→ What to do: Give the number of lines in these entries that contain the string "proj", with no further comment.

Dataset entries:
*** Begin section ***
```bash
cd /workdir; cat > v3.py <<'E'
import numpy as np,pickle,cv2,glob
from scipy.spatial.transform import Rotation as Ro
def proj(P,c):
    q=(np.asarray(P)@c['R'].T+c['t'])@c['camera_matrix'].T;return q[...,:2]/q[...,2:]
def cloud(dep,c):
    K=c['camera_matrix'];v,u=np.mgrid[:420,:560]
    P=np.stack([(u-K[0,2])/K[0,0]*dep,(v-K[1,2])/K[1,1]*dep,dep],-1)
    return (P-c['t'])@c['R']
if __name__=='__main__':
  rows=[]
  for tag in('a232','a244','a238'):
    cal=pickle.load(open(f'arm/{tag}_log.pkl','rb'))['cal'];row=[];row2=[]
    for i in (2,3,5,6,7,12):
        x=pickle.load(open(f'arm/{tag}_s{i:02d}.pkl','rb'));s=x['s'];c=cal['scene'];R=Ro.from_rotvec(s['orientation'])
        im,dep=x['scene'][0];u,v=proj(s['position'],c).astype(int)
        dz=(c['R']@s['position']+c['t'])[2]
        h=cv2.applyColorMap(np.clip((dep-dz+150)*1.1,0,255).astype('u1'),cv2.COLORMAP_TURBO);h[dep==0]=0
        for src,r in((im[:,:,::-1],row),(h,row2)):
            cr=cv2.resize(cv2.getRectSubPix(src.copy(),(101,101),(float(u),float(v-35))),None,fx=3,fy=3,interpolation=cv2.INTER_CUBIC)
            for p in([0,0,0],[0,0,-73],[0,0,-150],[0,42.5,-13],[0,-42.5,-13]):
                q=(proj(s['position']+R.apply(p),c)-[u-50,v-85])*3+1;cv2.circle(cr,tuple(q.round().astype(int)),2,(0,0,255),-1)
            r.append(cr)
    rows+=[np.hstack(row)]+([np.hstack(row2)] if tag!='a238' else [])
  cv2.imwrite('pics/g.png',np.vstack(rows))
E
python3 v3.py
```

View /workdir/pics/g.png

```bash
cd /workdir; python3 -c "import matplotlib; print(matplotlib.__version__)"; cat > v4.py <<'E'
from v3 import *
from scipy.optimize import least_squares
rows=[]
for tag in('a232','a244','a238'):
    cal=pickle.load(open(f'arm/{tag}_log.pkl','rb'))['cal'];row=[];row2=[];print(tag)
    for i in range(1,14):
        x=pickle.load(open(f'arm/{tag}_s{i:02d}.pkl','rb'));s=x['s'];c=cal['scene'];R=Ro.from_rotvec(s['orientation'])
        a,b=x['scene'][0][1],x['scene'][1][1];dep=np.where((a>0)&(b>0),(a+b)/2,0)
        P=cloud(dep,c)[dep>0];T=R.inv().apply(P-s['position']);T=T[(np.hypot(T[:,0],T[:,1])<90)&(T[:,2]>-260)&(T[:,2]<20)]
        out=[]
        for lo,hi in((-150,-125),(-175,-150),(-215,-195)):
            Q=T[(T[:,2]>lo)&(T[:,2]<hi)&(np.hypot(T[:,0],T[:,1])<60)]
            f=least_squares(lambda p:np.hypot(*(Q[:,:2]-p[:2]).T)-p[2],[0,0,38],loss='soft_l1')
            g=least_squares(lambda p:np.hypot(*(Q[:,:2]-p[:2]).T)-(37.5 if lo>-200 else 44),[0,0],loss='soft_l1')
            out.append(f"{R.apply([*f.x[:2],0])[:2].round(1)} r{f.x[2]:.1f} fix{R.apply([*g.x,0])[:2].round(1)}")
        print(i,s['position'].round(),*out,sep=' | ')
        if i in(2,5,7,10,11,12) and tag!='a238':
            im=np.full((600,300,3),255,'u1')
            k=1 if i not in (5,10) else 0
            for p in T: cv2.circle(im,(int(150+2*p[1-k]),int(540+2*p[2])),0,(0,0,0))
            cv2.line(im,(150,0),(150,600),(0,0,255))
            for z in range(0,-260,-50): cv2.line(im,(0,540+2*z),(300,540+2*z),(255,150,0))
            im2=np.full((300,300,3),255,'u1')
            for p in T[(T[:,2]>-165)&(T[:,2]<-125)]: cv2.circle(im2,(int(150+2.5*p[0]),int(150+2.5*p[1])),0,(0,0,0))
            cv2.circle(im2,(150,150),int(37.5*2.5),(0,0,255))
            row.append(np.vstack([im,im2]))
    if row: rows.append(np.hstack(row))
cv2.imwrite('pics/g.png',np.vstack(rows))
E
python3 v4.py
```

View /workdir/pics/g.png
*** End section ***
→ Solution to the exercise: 3